И я долго надеялась, что мне удастся раздобыть этот злосчастный миллион. Однако редкие из оставшихся друзей только сочувственно повздыхали, но никто и рублем не помог (да и откуда у моих ровесников деньги?). На мое письмо в Минздрав даже ответа не пришло. Да и от бесчисленных фондов толку оказалось мало. С порога, конечно, не посылали, притворялись, что сочувствуют, только ни один из них ничего путного не предложил. Даже на обследование поехать. Они ведь, хоть и благотворители, а деньги считают четко.
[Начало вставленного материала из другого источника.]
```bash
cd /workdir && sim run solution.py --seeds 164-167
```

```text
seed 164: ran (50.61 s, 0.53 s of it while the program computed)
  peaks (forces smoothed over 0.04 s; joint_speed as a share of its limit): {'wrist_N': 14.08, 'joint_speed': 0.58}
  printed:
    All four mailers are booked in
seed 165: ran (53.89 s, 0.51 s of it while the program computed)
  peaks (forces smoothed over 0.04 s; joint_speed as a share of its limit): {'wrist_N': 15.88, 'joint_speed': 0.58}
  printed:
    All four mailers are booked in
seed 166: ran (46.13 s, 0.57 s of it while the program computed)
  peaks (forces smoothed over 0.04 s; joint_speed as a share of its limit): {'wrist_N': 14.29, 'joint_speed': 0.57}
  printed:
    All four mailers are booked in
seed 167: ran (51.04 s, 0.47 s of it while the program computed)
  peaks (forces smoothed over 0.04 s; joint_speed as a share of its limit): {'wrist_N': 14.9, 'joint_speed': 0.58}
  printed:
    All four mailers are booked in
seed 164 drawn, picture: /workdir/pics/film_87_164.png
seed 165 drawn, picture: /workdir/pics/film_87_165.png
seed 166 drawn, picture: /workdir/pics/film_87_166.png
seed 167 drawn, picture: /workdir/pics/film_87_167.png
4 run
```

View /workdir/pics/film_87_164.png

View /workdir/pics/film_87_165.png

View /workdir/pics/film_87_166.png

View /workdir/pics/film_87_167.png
Куда проще (и эффектнее в плане пиара) спасти за сто тысяч евро жизнь умирающему ребенку, чем возвращать за сумасшедшие деньги зрение мне. Как сказала очередная чиновница: «В России – слепых сотни тысяч. И никто не жалуется».
И этот олигарх – он тоже, конечно, ничего не сделает.
…А Павлик все что-то говорит и говорит.
– Так я напишу этому твоему профессору? Попрошу его связаться с Мухиным?
– Ох, Паш, да делай ты, что хочешь, – вздохнула я.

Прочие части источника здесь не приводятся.